A Unified Masked Autoencoder with Patchified Skeletons for Motion Synthesis

AAAI Conference on Artificial Intelligence, 2024
Technische Universit ̈at Wien (TUWien), UNIST, German Aerospace Center (DLR)

Abstract

The synthesis of human motion has traditionally been addressed through task-dependent models that focus on specific challenges, such as predicting future motions or filling in intermediate poses conditioned on known key-poses. In this paper, we present a novel task-independent model called MASK-M, which can effectively address these challenges using a unified architecture. Our model obtains comparable or better performance than the state-of-the-art in each field. Inspired by Vision Transformers (ViTs), our MASK-M model decomposes a human pose into body parts to leverage the spatio-temporal relationships existing in human motion. Moreover, we reformulate various pose-conditioned motion synthesis tasks as a reconstruction problem with different masking patterns given as input. By explicitly informing our model about the masked joints, our MASK-M becomes more robust to occlusions. Experimental results show that our model successfully forecasts human motion on the Human3.6M dataset. Moreover, it achieves state-of-the-art results in motion inbetweening on the LaFAN1 dataset, particularly in long transition periods.

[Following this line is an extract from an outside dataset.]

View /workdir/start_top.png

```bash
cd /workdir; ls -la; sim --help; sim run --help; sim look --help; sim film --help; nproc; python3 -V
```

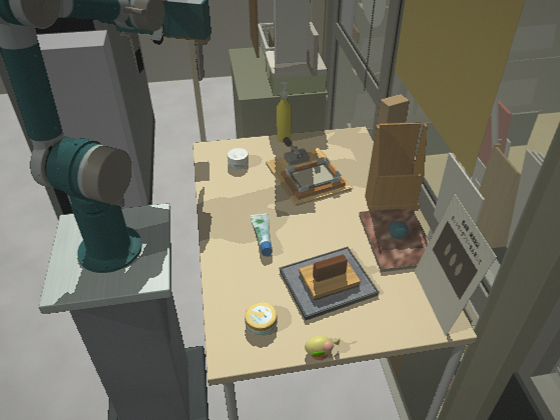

Motivation of our UNIMASK-M

How does it work?

Let a human motion X and its respective binary mask M. We first interpolate Xg to obtain Xfill and provide consistency to the input. Then, our Pose Decomposition module (PD) deconstructs each human pose pt into a sequence of patches p̂t, which we project and flatten to a sequence of tokens E. We add the embmix to E to inform the transformer-based encoder and decoder about the masked tokens and the spatio-temporal structure. Our ViT-based encoder and decoder reconstruct the patch-based sequence of tokens. Our Pose Aggregation module (PA) regroups the decoded tokens into poses using an MLP layer. Finally, each pose is projected back to the joint representations and summed to our reference motion Xref.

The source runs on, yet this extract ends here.